The factual details not being before us, we intimate no opinion as to the applicability or effect of the quoted code section. Assuming, however, its applicability, there is nothing in the record to indicate that such was called to the attention of Dixon, or whether or not such was perchance, considered by the trial judge. Knowledge and understanding, or lack thereof, on the part of Dixon as to any rights inuring to him under said section, when applied to the facts of *50 the case, were quite germane to the question of whether or not he fully understood the legal consequences of his several pleas.
Under all of the circumstances reflected by the record, we are of the view that Dixon did not intelligently and understandingly enter the several guilty pleas at the December 1966 term of court.
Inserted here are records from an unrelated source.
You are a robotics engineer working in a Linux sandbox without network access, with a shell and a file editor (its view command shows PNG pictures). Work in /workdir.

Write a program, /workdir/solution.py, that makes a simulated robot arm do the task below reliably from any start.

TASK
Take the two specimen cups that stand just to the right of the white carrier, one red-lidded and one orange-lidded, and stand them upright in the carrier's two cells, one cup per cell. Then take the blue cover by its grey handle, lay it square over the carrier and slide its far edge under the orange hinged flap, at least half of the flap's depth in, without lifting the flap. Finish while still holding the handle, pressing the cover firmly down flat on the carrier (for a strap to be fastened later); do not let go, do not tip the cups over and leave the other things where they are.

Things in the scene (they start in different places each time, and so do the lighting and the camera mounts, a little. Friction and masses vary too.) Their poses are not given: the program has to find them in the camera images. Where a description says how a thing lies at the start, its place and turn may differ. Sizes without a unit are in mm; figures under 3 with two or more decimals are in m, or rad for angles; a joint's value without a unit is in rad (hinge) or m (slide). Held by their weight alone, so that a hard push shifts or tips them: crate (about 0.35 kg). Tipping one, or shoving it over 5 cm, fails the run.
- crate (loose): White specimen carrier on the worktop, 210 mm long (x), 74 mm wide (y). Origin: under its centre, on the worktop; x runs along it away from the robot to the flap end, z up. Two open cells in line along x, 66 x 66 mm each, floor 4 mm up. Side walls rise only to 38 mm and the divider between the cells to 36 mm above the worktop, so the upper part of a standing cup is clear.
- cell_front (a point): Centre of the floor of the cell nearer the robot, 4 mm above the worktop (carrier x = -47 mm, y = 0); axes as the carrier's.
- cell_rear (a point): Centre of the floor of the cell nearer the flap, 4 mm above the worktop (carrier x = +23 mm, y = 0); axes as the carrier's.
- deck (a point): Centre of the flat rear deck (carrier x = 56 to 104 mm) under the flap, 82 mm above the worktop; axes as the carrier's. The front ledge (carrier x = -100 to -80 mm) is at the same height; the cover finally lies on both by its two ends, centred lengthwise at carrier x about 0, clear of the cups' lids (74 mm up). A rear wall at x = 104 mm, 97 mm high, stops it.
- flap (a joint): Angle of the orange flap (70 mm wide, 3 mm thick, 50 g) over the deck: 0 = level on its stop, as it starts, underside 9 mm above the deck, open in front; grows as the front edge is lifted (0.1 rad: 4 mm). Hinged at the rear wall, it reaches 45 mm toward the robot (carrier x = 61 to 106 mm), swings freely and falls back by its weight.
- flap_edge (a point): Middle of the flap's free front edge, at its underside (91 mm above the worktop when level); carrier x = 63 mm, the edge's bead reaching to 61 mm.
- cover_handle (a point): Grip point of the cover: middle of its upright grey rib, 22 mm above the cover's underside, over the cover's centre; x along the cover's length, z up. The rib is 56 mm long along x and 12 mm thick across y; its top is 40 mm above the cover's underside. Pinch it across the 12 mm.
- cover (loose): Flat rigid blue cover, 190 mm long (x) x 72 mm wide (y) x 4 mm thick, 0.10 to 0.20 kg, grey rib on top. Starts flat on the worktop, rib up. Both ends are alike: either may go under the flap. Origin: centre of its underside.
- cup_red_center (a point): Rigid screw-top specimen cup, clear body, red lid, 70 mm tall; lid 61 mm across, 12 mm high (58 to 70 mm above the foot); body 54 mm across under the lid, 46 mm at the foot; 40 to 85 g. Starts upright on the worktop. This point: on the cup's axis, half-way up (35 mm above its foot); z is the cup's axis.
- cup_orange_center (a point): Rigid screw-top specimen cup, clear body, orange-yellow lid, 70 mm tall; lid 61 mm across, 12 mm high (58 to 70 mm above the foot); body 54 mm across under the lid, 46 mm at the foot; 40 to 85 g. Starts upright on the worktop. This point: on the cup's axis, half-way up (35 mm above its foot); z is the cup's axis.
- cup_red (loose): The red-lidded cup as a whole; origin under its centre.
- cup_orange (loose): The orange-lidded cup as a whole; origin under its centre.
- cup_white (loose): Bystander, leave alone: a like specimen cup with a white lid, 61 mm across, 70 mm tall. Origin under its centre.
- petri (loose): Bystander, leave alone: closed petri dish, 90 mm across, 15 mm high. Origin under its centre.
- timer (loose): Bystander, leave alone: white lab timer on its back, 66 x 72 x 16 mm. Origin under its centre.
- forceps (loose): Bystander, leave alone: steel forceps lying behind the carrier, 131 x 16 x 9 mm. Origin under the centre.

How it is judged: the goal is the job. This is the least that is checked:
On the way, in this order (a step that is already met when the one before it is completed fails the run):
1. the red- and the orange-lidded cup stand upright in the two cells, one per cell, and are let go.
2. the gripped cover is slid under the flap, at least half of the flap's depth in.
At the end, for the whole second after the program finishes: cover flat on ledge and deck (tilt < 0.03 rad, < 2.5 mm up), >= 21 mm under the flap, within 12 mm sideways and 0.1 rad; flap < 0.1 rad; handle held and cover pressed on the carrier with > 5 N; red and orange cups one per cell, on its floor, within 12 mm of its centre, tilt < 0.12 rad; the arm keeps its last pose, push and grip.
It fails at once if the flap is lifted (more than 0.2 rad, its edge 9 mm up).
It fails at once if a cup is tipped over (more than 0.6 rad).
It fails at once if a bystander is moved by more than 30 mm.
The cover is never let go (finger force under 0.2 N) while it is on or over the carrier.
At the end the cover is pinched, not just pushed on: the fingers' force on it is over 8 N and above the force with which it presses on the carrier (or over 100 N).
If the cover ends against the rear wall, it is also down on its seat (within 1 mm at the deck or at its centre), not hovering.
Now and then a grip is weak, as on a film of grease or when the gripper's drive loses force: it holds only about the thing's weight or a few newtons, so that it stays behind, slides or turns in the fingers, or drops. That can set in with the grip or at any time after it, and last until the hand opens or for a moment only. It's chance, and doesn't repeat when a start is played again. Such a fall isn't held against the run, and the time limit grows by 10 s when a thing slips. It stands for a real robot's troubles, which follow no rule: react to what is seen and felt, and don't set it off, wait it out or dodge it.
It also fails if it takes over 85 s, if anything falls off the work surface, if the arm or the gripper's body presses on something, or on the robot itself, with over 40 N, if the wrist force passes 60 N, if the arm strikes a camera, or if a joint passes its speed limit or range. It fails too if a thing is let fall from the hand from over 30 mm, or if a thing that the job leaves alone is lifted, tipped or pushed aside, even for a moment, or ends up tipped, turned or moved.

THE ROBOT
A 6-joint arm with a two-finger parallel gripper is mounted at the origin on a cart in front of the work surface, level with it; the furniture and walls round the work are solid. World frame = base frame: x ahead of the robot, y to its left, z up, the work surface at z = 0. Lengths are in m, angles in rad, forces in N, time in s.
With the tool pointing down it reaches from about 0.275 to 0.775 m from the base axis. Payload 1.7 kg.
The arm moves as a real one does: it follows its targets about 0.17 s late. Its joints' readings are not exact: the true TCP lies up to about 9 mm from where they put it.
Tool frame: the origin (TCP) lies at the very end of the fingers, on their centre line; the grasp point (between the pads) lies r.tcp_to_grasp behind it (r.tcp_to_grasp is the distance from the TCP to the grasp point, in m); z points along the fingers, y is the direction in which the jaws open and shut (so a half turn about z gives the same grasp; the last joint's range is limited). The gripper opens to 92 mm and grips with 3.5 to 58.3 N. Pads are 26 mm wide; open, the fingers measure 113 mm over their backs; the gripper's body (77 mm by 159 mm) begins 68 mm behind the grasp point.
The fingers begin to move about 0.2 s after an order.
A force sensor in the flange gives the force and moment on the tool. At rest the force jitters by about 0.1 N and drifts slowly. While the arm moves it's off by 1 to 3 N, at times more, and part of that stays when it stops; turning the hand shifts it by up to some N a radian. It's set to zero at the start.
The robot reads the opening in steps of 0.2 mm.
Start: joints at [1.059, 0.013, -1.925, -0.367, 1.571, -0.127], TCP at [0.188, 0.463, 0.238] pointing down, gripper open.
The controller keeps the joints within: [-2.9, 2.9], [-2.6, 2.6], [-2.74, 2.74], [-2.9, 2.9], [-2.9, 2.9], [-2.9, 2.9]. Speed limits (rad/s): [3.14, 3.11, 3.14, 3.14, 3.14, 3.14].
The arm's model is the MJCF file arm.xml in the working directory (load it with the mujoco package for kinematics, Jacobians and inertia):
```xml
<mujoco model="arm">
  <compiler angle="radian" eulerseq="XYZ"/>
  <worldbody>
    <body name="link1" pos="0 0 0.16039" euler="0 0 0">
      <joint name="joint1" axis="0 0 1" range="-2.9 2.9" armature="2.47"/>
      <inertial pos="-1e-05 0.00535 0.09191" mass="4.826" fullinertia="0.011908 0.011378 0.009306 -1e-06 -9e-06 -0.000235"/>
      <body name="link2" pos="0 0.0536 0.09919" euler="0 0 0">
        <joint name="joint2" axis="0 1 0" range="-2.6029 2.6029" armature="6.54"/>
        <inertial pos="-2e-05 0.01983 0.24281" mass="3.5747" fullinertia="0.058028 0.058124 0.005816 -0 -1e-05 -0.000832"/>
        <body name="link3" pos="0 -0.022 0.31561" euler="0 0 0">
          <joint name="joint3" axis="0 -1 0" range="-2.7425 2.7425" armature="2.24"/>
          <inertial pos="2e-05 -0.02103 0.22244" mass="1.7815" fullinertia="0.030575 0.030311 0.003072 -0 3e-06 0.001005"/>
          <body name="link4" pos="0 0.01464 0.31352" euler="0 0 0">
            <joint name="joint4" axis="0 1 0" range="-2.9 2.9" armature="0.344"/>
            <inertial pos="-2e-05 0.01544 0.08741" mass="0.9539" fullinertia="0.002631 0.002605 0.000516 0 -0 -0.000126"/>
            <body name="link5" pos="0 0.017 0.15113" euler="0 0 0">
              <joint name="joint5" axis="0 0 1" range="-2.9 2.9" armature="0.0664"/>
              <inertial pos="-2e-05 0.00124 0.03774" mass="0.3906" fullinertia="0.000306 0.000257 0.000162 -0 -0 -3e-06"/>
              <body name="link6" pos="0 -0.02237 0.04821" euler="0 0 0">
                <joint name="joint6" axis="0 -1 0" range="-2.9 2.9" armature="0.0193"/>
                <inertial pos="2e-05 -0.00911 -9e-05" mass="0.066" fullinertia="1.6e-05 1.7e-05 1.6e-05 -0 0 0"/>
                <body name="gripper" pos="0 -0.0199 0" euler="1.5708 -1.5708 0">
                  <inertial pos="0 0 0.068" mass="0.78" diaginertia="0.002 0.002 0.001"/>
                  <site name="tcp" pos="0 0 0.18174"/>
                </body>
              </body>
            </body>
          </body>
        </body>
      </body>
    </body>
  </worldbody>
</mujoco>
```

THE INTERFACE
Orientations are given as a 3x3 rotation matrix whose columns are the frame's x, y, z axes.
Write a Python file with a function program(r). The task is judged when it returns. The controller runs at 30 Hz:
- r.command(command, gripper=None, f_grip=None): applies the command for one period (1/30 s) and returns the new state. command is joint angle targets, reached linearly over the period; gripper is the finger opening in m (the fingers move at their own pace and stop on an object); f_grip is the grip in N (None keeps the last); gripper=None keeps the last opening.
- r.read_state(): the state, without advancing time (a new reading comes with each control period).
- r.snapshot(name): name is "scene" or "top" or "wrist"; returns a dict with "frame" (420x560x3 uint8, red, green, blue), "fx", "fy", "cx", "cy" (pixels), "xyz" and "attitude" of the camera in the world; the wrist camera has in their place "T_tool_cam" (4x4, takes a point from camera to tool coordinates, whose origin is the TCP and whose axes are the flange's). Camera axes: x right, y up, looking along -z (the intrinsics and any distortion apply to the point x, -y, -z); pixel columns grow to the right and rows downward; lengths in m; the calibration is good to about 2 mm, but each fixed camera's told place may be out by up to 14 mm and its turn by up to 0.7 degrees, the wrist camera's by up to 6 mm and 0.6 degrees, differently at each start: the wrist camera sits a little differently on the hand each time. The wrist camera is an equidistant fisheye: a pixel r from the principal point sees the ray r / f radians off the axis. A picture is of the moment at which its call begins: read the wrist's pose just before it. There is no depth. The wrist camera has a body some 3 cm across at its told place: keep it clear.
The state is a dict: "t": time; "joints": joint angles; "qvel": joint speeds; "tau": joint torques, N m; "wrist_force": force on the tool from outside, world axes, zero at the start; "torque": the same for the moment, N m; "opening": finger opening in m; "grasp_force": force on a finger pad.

Such pleas and resulting sentences are, accordingly, vacated.
The judgment of the lower court denying relief in connection with the September 1966 conviction and sentences is affirmed, but its judgment with respect to the December 1966 pleas and sentences is reversed and the cause remanded to the end that Dixon be granted a new trial. In conclusion, we point out that Dixon on this appeal has been most ably represented by other counsel appointed after it developed that there was an issue as to the competency of Mr. Townsend.
Affirmed in part, reversed in part, and remanded.
MOSS, C.J., and LEWIS, BRAILSFORD and LITTLEJOHN, JJ., concur.